Psalm 120 through 136 are all songs of ascent, because they were sung as the people of Israel traveled up to Zion for the annual feasts. This one pleads with God for vindication and deliverance from liars.

Psalm 121 looks to the hills around Mt. Zion and is often quoted as a parting blessing, and Psalm 122 expresses the joy people should have at the thought of being in the presence of God. Psalm 123 reminds us of our dependence on God, and Psalm 124 is praise from David for delivering Israel from all her enemies.

Psalm 125 once again uses Zion as a symbol of God’s protection and blessing, and Psalm 126 praises God for proving it true. Psalm 127 is often quoted as a warning against forgetting God in our daily lives. But it also promises blessings for remembering God, though some twist verses 4-5 to mean Christians must have large families. Cherry-picking, which ignores context, has given birth to many heresies and damaged many lives.

Psalm 128 praises God again for his blessings, and Psalm 129 recalls the many times God delivered Israel. Psalm 130 is another cry for deliverance, and Psalm 131 urges people to follow the examples of godly people. Psalm 132 is where David expresses his frustration at being denied the honor of building a temple for God, as Solomon stated in 1 Kings 5:3.

Psalm 133 expresses the delight when people actually manage to get along, and Psalm 134 is about temple priests praising God. Psalm 135 continues by extending the call for praise from all the people, along with more lessons from Israel’s history to justify such praise.

Psalm 136-150

Psalm 136 is a responsive hymn of praise between song leaders and congregation, about the enduring love of God. In contrast, Psalm 137 is a lament during Israel’s exile in Babylon, when singing praise songs was most difficult. Notice that verse 8 says daughter of Babylon and not just Babylon, so we should be careful not to always think the word daughter means someone else, as many do when studying prophecy.

Psalm 138 is a praise from David for God’s deliverance, blessings, and empowerment, and in Psalm 139 the praise is for God’s omniscience, omnipresence, and superiority in every way. Verse 15 is proof that our spirits exist before we’re born, so it’s a strong rebuttal to abortion. Yet verse 16 is often taken out of context to teach that we have no free will, but what it actually says is that the number of our days is predetermined, not whether we’ll spend eternity with God.

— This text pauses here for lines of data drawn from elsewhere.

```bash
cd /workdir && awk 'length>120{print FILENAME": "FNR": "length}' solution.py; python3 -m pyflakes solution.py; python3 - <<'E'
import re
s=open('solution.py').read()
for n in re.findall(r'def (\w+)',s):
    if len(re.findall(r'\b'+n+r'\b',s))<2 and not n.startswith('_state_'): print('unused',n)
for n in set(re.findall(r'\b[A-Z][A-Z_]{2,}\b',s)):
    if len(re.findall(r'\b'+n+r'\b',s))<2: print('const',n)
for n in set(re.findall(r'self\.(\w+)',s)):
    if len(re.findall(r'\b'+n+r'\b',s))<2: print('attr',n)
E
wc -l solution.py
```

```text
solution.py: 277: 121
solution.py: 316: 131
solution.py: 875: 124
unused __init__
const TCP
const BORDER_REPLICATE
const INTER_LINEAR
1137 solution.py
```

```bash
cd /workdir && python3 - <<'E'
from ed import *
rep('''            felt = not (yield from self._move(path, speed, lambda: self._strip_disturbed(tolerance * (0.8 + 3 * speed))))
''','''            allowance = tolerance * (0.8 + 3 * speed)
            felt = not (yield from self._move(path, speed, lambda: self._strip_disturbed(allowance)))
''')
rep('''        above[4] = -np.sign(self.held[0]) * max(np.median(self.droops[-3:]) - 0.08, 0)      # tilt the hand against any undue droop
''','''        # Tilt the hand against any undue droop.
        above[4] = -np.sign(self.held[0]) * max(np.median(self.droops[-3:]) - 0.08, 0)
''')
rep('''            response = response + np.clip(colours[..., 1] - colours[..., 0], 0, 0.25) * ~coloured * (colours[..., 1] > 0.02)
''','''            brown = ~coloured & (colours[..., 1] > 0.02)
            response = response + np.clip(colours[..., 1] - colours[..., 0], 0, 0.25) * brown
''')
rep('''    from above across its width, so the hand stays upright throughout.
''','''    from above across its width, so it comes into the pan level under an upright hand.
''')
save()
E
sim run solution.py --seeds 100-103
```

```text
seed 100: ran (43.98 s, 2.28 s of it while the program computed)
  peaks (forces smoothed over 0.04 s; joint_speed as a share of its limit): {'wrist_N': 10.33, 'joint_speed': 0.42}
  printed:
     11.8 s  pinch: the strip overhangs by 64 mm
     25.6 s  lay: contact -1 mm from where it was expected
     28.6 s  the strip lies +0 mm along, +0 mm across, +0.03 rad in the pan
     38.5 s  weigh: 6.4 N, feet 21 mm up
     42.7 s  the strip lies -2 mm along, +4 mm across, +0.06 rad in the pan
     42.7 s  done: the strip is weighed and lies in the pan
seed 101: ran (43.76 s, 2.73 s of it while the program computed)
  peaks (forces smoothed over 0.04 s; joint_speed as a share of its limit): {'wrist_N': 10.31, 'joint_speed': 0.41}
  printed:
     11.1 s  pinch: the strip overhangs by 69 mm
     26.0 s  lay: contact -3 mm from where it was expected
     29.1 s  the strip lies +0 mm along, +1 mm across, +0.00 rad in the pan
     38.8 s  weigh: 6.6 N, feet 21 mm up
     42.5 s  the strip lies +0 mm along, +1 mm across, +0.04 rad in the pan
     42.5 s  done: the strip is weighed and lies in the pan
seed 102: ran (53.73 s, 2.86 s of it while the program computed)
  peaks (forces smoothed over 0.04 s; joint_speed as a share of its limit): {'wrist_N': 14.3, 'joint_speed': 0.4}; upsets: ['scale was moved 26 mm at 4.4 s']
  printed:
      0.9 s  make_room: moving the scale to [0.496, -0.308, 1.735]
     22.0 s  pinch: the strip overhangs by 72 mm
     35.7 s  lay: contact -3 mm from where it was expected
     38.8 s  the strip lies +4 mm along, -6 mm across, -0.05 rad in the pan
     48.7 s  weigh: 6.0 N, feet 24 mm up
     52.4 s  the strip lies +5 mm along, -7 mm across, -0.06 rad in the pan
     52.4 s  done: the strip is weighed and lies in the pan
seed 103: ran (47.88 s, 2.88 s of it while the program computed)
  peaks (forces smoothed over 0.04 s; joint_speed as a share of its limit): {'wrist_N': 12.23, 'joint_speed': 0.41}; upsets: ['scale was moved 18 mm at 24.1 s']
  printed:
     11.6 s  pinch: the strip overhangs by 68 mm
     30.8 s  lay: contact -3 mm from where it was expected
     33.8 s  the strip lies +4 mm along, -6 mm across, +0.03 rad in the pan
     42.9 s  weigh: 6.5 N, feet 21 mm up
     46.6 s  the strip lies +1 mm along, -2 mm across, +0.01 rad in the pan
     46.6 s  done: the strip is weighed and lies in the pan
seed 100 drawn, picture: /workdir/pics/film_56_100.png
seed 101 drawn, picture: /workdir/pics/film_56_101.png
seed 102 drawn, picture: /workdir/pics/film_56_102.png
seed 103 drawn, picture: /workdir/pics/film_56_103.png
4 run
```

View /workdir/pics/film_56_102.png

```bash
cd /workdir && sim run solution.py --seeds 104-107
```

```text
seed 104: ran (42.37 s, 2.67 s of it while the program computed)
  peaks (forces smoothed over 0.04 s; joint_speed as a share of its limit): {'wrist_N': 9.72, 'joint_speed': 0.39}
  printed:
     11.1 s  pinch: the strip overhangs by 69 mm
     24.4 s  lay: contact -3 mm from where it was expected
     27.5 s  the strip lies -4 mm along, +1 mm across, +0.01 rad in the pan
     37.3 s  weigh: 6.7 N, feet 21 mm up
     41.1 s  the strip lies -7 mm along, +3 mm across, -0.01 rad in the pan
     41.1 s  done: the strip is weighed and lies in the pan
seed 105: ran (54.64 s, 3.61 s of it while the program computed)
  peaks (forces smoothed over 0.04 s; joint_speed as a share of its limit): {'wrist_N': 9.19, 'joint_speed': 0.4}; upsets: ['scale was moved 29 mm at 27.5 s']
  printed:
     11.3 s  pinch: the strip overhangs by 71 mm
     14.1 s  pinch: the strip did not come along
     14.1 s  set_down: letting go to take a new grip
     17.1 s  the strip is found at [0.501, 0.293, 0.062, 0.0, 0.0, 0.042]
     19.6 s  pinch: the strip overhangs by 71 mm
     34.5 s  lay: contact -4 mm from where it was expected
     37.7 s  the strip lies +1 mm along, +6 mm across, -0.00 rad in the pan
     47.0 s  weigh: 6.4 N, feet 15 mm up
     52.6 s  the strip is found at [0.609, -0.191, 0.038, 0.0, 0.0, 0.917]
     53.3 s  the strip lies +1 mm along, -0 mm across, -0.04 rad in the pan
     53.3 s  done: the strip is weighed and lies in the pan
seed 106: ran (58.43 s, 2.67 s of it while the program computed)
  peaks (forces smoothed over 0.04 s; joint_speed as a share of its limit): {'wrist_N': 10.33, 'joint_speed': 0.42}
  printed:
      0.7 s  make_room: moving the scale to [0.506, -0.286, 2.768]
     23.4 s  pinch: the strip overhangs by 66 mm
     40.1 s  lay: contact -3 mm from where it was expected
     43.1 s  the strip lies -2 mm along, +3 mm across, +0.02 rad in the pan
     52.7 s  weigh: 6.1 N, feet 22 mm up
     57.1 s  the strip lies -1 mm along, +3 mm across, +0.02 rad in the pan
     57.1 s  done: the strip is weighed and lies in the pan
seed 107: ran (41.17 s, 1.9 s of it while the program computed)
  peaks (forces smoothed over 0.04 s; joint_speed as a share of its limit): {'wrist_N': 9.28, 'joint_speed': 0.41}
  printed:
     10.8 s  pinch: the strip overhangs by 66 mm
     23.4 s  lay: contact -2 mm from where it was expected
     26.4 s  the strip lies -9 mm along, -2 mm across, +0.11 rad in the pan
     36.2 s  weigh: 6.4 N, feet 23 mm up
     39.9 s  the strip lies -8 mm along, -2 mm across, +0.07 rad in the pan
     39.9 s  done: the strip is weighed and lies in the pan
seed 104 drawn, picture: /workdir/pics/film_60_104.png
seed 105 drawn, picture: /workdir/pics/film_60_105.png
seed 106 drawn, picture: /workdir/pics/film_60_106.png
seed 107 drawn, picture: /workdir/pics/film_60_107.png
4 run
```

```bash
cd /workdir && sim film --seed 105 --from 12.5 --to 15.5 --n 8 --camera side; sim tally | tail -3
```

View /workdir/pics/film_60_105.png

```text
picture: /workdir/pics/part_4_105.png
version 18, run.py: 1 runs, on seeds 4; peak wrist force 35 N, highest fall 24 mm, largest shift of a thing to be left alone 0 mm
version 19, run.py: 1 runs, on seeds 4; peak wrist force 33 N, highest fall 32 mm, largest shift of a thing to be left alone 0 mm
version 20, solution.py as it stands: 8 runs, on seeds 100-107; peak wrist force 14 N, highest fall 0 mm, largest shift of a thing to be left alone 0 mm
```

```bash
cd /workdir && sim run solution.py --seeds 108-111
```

But what about verses 21-22 where David expresses absolute hatred for those who hate God? We know from John 3:16 that God loves the whole world, and from Ezekiel 18:32 that God takes no pleasure in the death of the wicked, and from 2 Peter 3:9 that God doesn’t want anyone to be destroyed. Yet we also know that God will punish the wicked themselves, not just their deeds, per Mat. 25:46 and Rev. 14:11. But God’s punishment is not out of hatred but holiness, so was David wrong to hate? Notice that he follows that thought with a plea for God to examine his heart and to lead him in the right way; could it be that he knew it was wrong to hate? This seems, at least to me, to be a better solution than that the clear expression of hatred doesn’t mean what it says. The last two verses are often prayed by Christians today, but we need to make sure we really mean those words.

Psalm 140 is yet another plea for deliverance, and verse 3 is quoted in Rom. 3:13. Psalm 141 continues that theme, as also does Psalm 142 and Psalm 143. Psalm 144 continues as well, and verse 3 is quoted in Heb. 2:6. Then it turns to confident hope, which continues into Psalm 145. Then Psalm 146 reminds us that we only overcome evil by God’s power.

Psalm 147 praises God for his wisdom and provision, while Psalm 148 invites all of creation to join in the praise. Notice that verse 4, written well after the Flood, still refers to waters above the sky. Psalm 149 is a praise of victory for Israel, and finally Psalm 150 is nothing but praise, in the most loud and energetic terms.